Congratulations to your new piano: IMHO the Essex 123 upright is the best in their line up of pianos!

Quote
2. Also, it seems to me (and to my sister who was listening) that the the notes in the upper register (starting at D5) sound a bit "thin" and maybe even feel a bit different when striking them (although that could be a mental thing from hearing the sound). I have two free tunings due me (the first for anytime after 30 days), so I'm wondering whether I should wait until the tuning to discuss this issue with the dealer, or bring it up right away, or give it a few days to see if it works out on its own.

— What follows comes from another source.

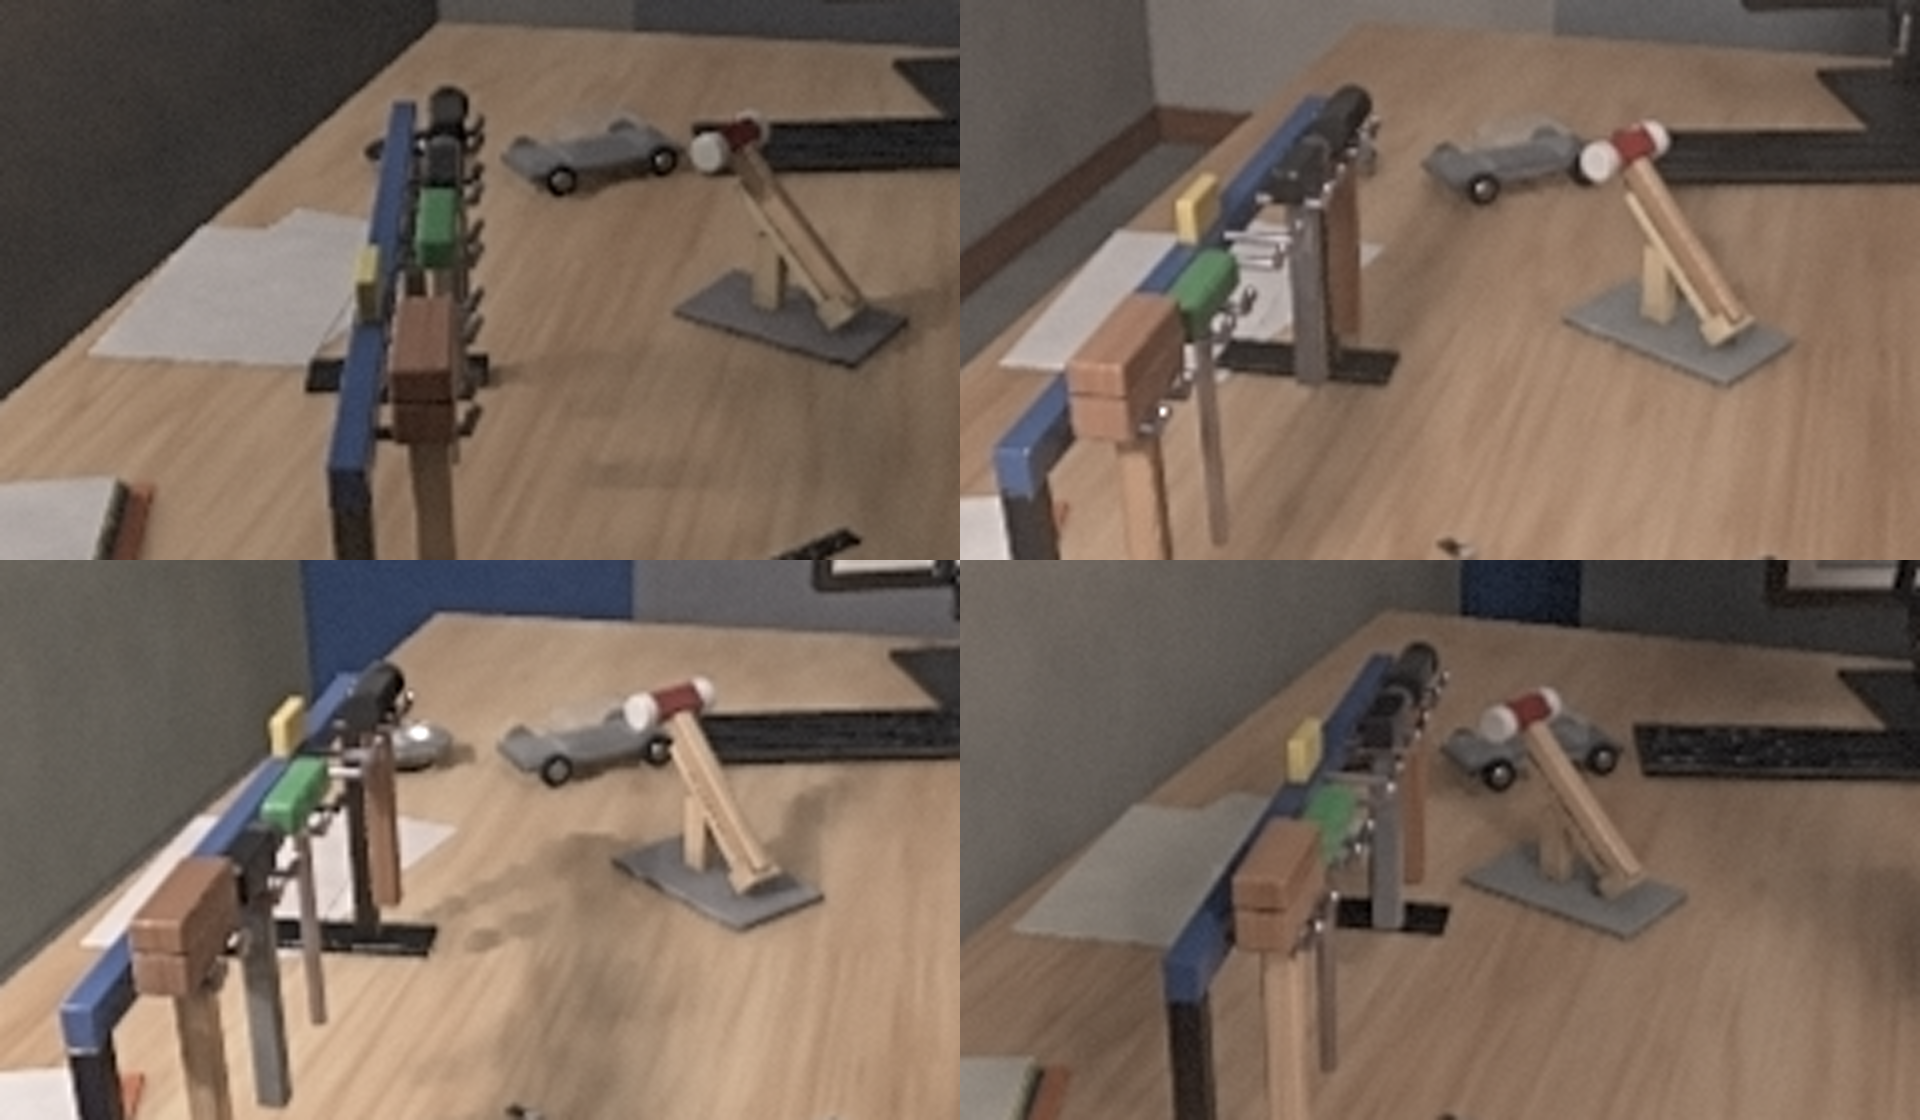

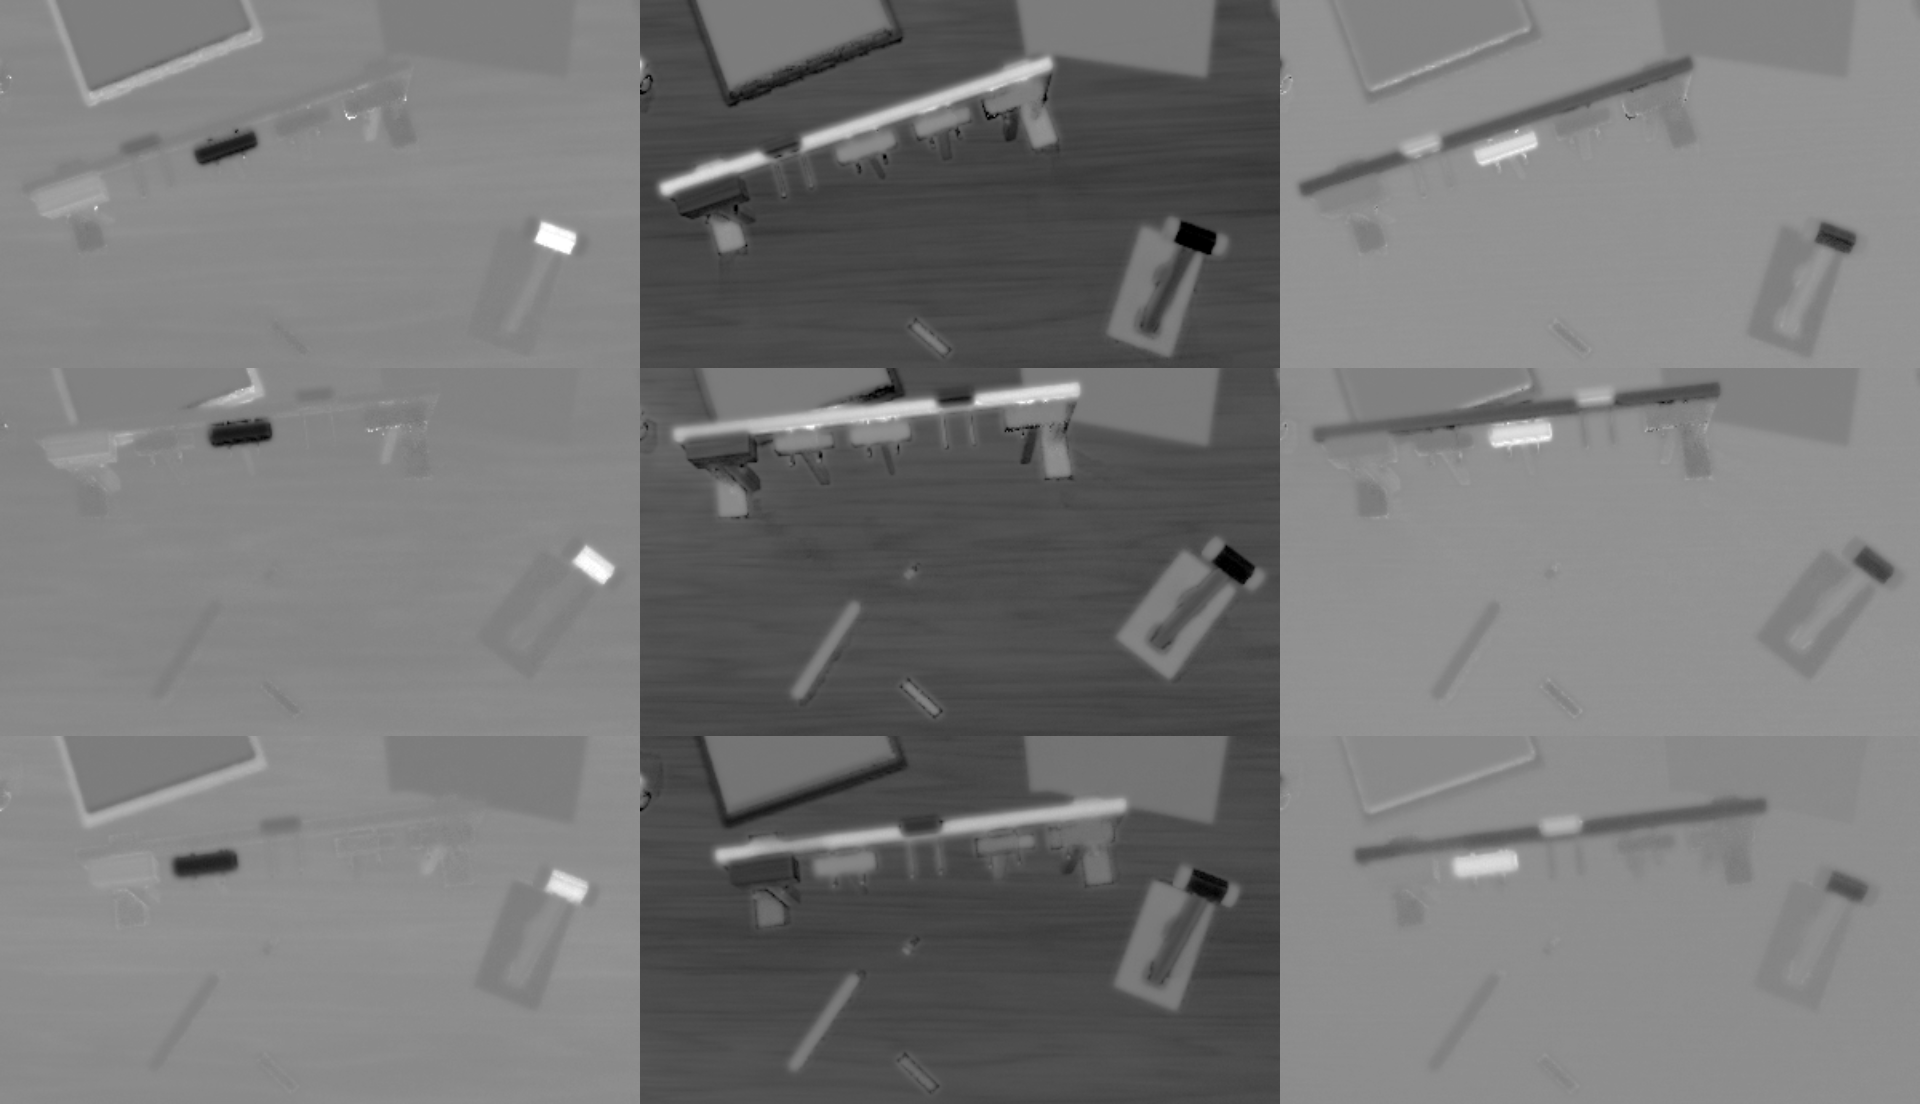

It's definitely a tuning/voicing thing.
But also by "design", hammers used and manufacturer's intention.
All of which create the possibilities of sound.

Lets not forget that pianos can only sound as good in treble as they are designed for. Many people don't pay attention to this when buying a piano. Most salesmen will carefully avoid to demonstrate or show this. They know its one of the tough spots in the piano to make sound right. It often can make quite a difference from one piano to another and it's not uncommon that a cheaper piano can sound better in treble than a larger one.

It's a tough thing for manufacturers to design & manufacture pianos with consistently pleasant, i.e. musical trebles, this for several reasons. Perhaps one of them is that people tend to often ignore this important section of the keyboard.

Have your tuner give you some ideas: hopefully he will be able to improve things!

Best of luck

Norbert smile

Last edited by Norbert; 06/17/16 09:24 PM.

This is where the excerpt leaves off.